Havia a ala tanto de brasileiros quanto de portugueses que estava disposta a abraçar a causa constitucional. Queriam alcançar liberdade civil e ampla. Por isso, saíram do partido português e foram em busca da independência. O movimento nas províncias estava intenso. Estouravam as insurreições. O caso de maior sucesso dessas investidas ocorreu em Goiana, norte de Pernambuco, em 1821.
Durante a revolução em 1817, conforme tratamos em capítulo anterior, Goiana foi o reduto de maior resistência. Em retaliação, o governador Luís do Rego sufocou os goianenses na área comercial, principalmente os artesãos. Devido a essas medidas, um ato de “vingança” quase tirou a vida do governador, quando este foi atingido pelo goianense João de Souto Maior numa ponte do Recife.

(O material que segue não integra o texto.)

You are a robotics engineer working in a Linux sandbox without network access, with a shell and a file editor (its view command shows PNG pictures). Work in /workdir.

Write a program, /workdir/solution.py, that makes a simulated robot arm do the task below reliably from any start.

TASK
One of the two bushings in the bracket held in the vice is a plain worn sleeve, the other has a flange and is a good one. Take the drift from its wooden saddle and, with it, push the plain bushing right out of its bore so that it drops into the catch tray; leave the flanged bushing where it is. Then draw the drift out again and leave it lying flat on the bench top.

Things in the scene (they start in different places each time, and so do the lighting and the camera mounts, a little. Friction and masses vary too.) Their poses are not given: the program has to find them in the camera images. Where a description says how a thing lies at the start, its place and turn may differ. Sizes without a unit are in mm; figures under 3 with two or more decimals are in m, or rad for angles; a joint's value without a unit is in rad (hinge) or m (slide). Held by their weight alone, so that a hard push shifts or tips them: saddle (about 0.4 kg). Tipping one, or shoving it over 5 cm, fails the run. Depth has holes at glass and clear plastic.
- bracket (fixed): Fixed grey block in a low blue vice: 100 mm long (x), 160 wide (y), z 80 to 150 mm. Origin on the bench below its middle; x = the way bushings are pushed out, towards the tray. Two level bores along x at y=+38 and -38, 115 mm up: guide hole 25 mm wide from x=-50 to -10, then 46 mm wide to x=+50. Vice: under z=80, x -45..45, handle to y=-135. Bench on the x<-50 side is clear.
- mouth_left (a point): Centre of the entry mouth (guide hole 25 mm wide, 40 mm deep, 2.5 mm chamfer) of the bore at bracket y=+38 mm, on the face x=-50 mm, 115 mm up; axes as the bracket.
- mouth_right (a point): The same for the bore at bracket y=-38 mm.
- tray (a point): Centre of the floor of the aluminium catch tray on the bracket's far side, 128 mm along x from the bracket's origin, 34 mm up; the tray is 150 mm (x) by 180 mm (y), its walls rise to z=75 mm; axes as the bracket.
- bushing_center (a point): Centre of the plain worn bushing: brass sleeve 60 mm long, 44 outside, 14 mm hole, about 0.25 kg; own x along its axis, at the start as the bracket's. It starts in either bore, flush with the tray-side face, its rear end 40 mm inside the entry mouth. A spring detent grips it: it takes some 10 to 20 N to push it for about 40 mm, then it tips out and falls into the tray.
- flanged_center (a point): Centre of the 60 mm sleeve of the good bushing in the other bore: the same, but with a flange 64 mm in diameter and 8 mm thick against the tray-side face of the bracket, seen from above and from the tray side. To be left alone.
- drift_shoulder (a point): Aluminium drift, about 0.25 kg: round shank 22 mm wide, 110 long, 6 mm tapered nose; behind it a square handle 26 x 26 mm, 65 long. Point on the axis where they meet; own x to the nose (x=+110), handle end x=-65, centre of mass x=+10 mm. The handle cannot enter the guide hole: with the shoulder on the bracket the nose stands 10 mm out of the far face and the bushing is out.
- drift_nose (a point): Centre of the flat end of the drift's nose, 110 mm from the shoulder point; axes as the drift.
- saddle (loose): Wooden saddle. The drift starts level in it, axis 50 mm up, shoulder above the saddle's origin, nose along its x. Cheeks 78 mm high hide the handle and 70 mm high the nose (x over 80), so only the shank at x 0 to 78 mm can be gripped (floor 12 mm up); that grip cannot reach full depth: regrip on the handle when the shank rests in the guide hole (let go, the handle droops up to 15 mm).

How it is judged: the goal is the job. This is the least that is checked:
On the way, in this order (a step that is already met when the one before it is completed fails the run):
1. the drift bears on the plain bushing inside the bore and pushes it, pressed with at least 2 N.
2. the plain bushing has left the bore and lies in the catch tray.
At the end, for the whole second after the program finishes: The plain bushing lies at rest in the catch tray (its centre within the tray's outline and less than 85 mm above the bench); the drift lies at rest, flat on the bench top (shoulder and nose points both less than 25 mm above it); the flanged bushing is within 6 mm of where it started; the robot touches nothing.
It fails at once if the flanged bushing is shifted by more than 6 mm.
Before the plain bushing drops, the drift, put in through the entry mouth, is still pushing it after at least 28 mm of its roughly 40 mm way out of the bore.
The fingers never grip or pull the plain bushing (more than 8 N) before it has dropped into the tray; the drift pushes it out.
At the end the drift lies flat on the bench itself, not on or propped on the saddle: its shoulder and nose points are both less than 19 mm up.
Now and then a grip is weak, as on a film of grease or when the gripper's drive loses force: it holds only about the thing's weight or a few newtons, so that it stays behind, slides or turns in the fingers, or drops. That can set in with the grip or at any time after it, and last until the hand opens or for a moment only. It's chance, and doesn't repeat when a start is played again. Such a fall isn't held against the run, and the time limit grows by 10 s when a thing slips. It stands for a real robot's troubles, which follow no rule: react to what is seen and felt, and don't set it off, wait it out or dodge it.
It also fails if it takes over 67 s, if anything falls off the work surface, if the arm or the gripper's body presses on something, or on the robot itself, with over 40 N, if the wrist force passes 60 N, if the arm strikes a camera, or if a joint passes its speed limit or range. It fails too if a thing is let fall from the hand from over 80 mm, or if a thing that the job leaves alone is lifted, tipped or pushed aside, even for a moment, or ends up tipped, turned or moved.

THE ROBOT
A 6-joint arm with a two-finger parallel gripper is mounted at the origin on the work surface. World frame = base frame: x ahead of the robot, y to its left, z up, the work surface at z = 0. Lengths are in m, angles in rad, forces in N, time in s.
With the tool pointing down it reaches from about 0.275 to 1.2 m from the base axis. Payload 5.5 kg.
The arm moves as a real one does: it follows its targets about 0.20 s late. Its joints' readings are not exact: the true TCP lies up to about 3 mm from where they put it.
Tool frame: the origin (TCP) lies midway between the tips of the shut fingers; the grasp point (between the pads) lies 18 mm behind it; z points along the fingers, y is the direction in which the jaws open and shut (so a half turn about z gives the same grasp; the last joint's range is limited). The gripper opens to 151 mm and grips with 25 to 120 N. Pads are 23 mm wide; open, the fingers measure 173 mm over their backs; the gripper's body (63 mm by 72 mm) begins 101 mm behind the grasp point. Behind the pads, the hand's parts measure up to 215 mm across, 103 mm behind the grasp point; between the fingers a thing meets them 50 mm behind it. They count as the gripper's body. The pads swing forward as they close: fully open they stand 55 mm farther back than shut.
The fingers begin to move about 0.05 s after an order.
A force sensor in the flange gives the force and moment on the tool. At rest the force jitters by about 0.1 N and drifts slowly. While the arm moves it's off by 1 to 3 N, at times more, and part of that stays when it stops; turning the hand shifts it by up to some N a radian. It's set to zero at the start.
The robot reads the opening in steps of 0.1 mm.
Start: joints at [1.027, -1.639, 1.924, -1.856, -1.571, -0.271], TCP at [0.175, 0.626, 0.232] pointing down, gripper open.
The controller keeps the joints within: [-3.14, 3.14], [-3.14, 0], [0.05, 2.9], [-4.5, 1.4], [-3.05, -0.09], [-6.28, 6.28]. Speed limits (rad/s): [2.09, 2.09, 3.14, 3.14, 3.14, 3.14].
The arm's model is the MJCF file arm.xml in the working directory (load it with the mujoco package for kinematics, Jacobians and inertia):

As tropas do interior da província se reuniram no movimento que viria a culminar na Convenção de Beberibe. Tudo começou no engenho Tamataúpe de Flores (à época pertencente a Nazaré da Mata, hoje Buenos Aires). O coronel de milícias Manuel Inácio de Melo, assessorado por Felipe Mena Calado da Fonseca, reuniu-se durante dois meses no Engenho Cangaú de propriedade do sargento-mor Joaquim Martins da Cunha Souto. Ali prepararam a conspiração. Juntaram forças com homens das vilas de Paudalho e Limoeiro, e freguesia de Tracunhaém. Leram o manifesto e partiram de Nazaré com cerca de seiscentos homens a pé e a cavalo. Entraram “em Goiana em 29 de agosto de 1821.” (5) Ali as tropas participaram da eleição da primeira Junta com o nome “Governo Constitucional Provisório da Província de Pernambuco, ou Junta Governativa de Goiana.” Seus membros queriam implantar um governo constitucional e expulsar Luís do Rego de Pernambuco. Para tal empreitada, precisavam de homens motivados e resolveram aumentar o soldo dos milicianos para atrair gente do Recife. Em seguida, comunicaram essa eleição ao governador a fim de forçá-lo a aceitar a junta. Para contra-atacar, Luís do Rego formou uma junta chamada “Junta Constitucional Governativa da Província”. Autoproclamou-se presidente da mesma, o que foi rejeitado pelos pernambucanos.
O governador fez ameaças e conseguiu apoio da Bahia. Tentou atrair gente da Paraíba, mas foi em vão. A tropa dos insurgentes saiu de Goiana para cercar o Recife e conseguiu adesão até mesmo dos homens do governador. Em combate contra as tropas do general português, os pernambucanos ocuparam pontos importantes. Cercaram o Recife em 22 de setembro, fecharam a última entrada favorável a Luís do Rego, em Afogados. Sentindo a derrota, Rego propôs um acordo mediado pelo governo da Paraíba. O Termo da Capitulação de Luís do Rego, conhecido como a Convenção de Beberibe, foi assinado no dia 5 de outubro. Um batalhão de Algarve que aportou no Recife para garantir repressão aos pernambucanos se retirou depois de muita luta. O batalhão embarcou em silêncio (6) na madrugada de 30 de novembro de 1821. O momento marca a “libertação do território brasileiro” (7) da presença de Portugal. O governador expulso foi o último português a governar Pernambuco. Barbosa Lima Sobrinho dá à Junta Provisória o mérito dessa conquista presidida por Gervásio Pires. Faziam parte da junta além de Gervásio, Manuel Carvalho, padre Venâncio de Rezende, Frei Caneca e o capitão Barros Falcão.
Apesar de a Junta Provisória quase sempre contrariar a não concessão dos Tribunais existentes no Brasil e de nunca apressar-se a cumprir as ordens das cortes, mantinha uma relação diplomática a fim de preservar os interesses políticos. Em ofício de outubro de 1821, a Junta diz reverenciar “Sua Alteza o Príncipe Regente” e nega desobediência “aos Reais Decretos do Amável Príncipe Regente.” (8) Garante fidelidade e diz não ter “a ousadia de contrariar as Ordens, que dimanam do poder executivo” e atribui a Luís do Rego o descumprimento da promessa de montar uma Junta na província para depois rejeitá-la. Por fim, o ofício explica a adesão e clareza da Junta, e fidelidade à pessoa do Príncipe Regente. O governo do príncipe respondeu dizendo contemplar o documento público e zelar pela “boa ordem” e a “união fraternal das Províncias do Brasil.” Disse reconhecer ainda “os sentimentos patrióticos dos distintos membros da “Excelentíssima Junta Provincial do Governo da Província de Pernambuco” (9).
Gervásio Pires, ex-revolucionário de 1817, eleito presidente da Junta, passou a governar a província. Representava uma conquista dos pernambucanos, recompensa pela luta em busca da liberdade.